Story goes like this: You're out driving, you see a goat, you think "hot dog, that goat would make good eating!" You stop the car, and you're never seen again - eaten by the Grunch.
Don't stop for the goat! |
We called it the Grunch, but I had a friend who called it the Vampire Goat, and a teacher that called it the Devil Baby.
There have been a variety of narratives for the Grunch legend, and most of them revolve around a community of folks pressured to leave New Orleans because of some unusual genetic trait - dwarfism, albinism, stuff common enough to occur with some frequency but uncommon enough to cause distress to the population of superstitious pirate descendants.
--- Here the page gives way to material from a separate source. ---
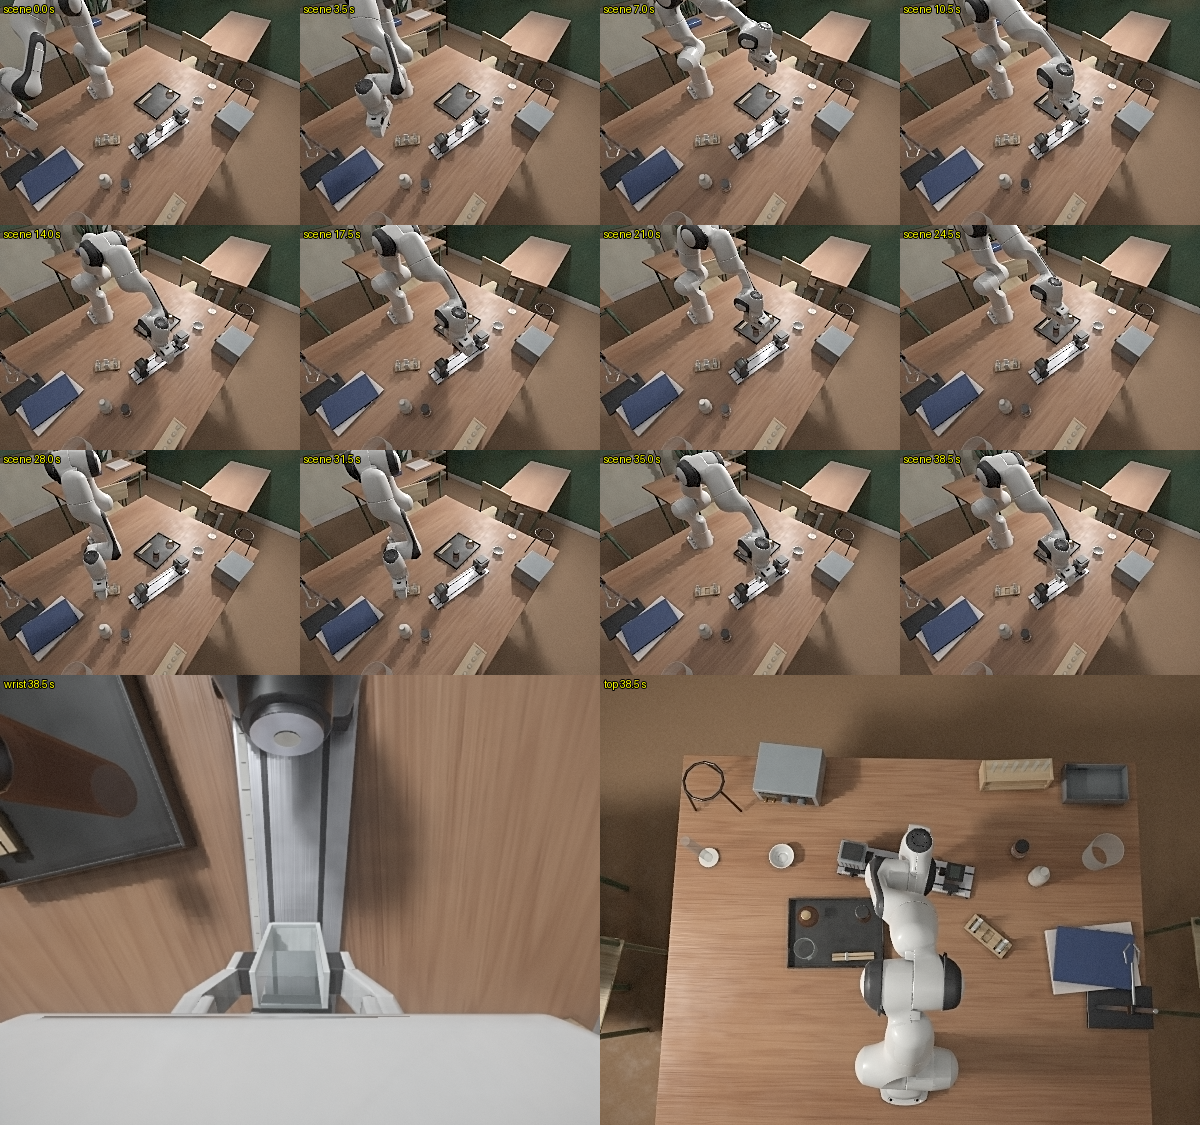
These folks banded together outside New Orleans. Now there are a few different versions of how they came to be involved with the Grunch. One (which I don't like because of how it cartoonizes and demonizes the outcasts) is that after a few generations of inbreeding there's a terrible cannibal kid genetically adapted to living in the swamps and hungry for human blood. The other popular take is that, consistently oppressed and occasionally attacked by New Orleans folk, the community either 1. prayed to god for OR 2. asked a vodou priestess to give them a guardian. God or the priestess obliged, and whenever someone travels the road to the settlement intent on doing the outcasts harm, they see the goat on the roadside.